Life in Puerto Rico is difficult right now to say the least. Three million American’s are still enduring the longest blackout in US history and more than a third of island residents lack running water. For veterans living close to the town of Arecibo, quality of life was given a bit of a boost when the Arecibo Vet Center reopened its doors this week.
According to the center’s director, the center now has power and water, but is offering limited services. “We have water, power and air conditioning now, but we have no communications,” said Arecibo Vet Center director Elizabeth Gutierrez-Ortiz in VA’s Vantage Point blog.

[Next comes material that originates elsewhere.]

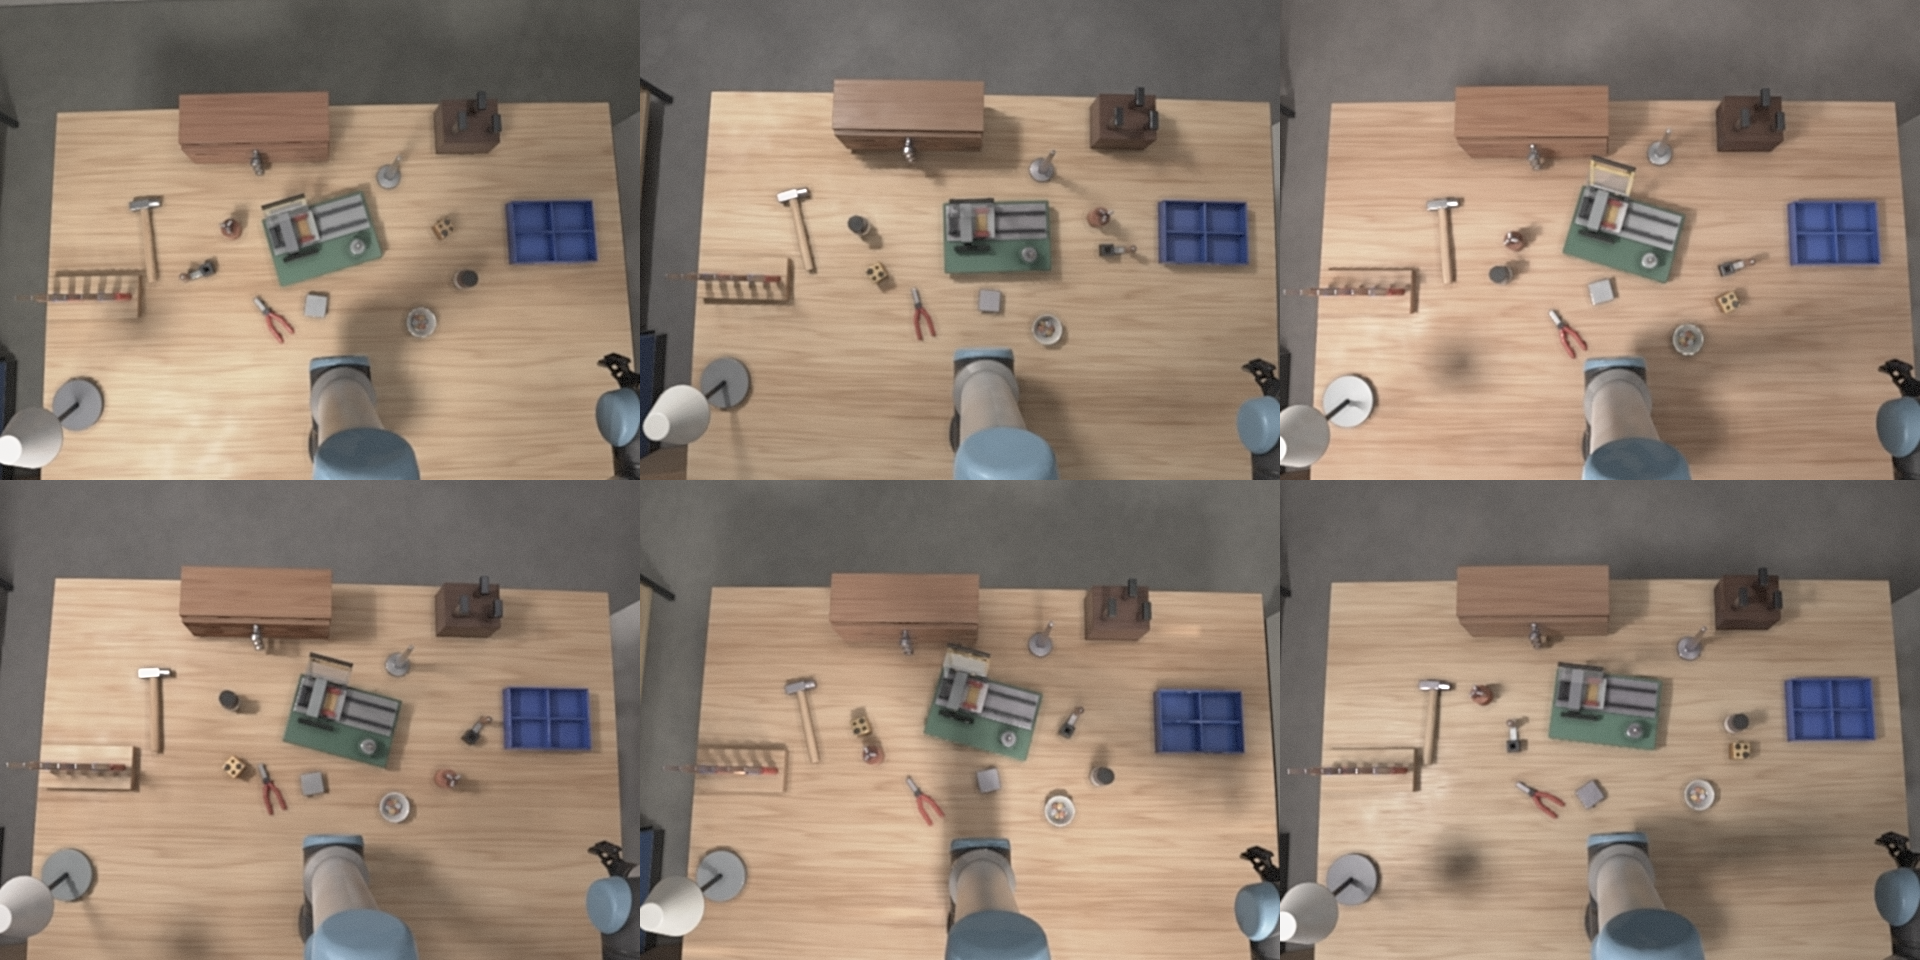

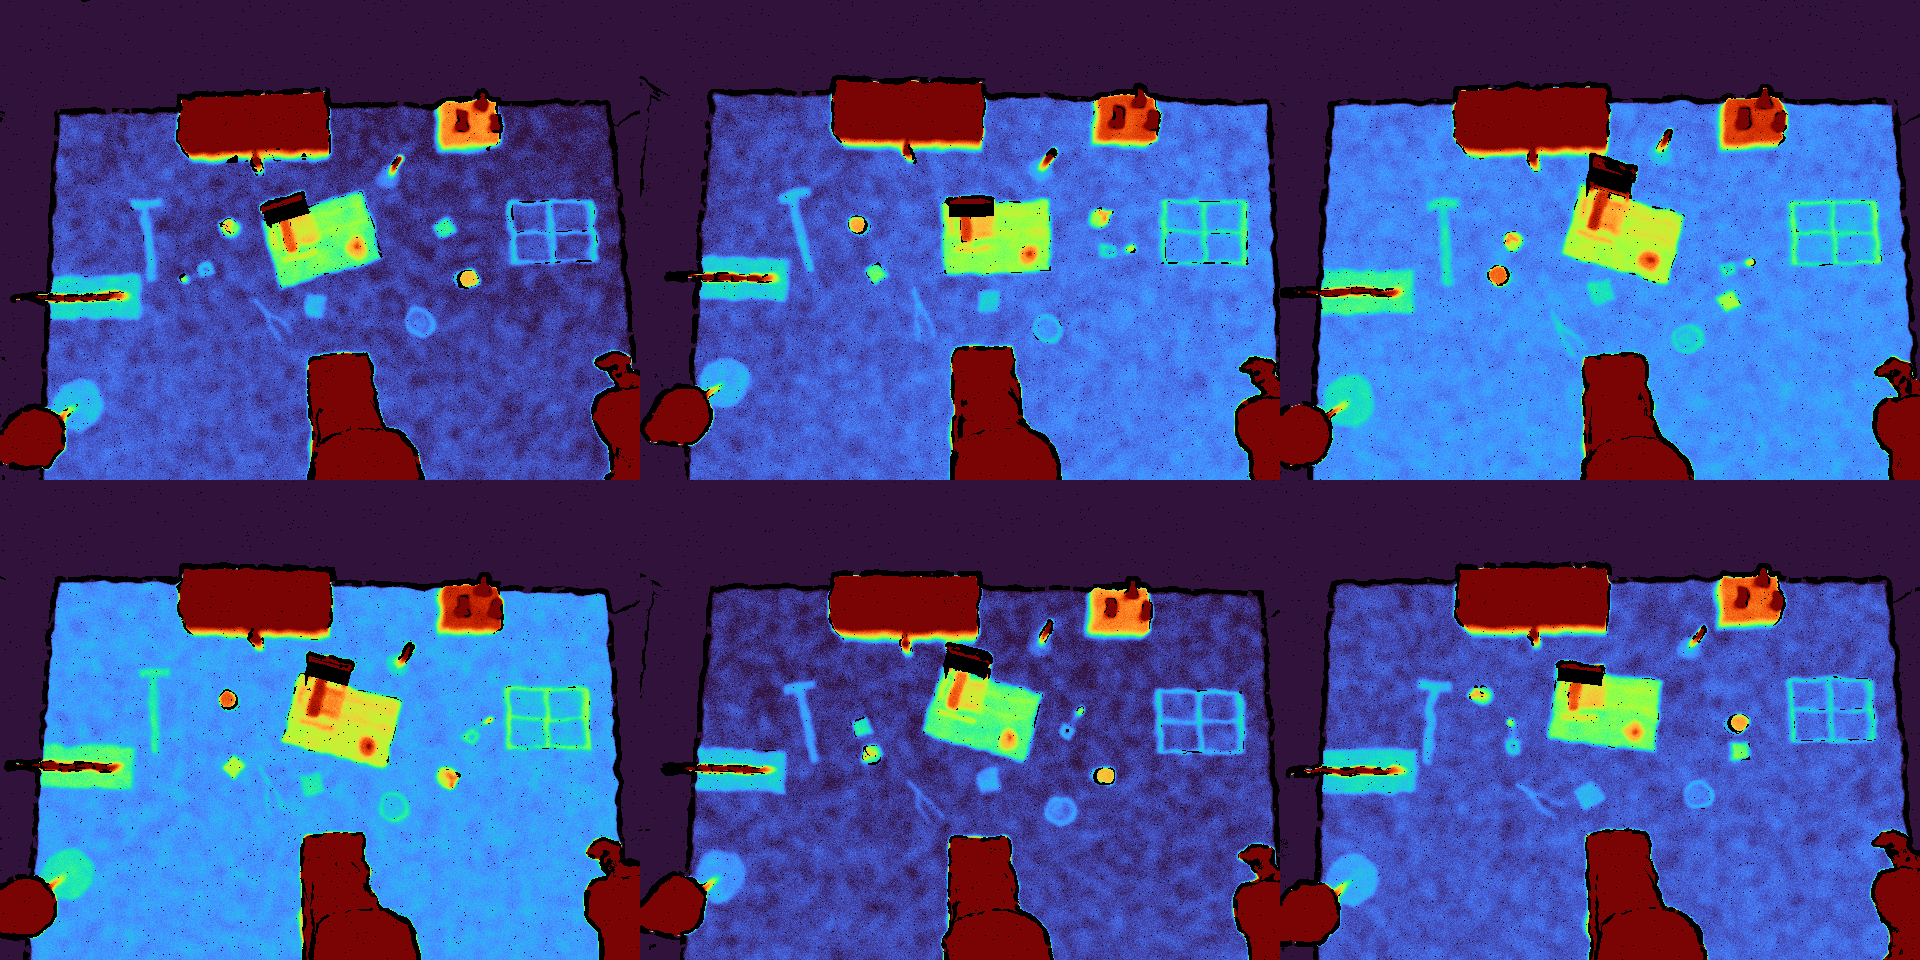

Gutierrez-Ortiz also pointed out that recovery efforts have been hard for some veterans. “The damage, the military helicopters, sometimes even diesel fumes from generators can cause flashbacks for some.” Arecibo’s Vet Center provides services for veterans living in a 60-mile radius and include counseling, outreach and referral services.
All the Vet Centers in Puerto Rico and the US Virgin Islands are now open, except for the Ponce Vet Center. These centers are doing things for clients that they normally wouldn’t do. “So many people lost everything during the storm,” said social worker Lesley Jimenez-Diaz. “They need food and water. Some are homeless. We have to be flexible in situations like this.”
The Vet Center had been working out of a mobile unit onsite of the town’s Community Based Outpatient Clinic (CBOC), which was also damaged by flooding from Hurricane Maria. The mobile medical unit was shipped by barge to the island and is self-contained. It includes a generator, exam rooms, wheelchair lift and satellite communication.
The unit doesn’t have all the equipment that a fully stocked clinic would have, but it lets VA staff in Arecibo deliver basic services to their local veterans: mostly refilling prescriptions or dealing with colds and small infections. Counseling services are in place with a social worker, psychiatrist and a mental health nurse on staff.
For the time being, the waiting room is a canvas canopy. There is cold water for patients while they are waiting in the Caribbean heat. Triage happens under another canopy. Every night the mobile medical unit is taken back to San Juan, about an hour’s drive in good conditions, for security reasons. The long term plan for the CBOC will be a hospital tent system that can remain open 24/7.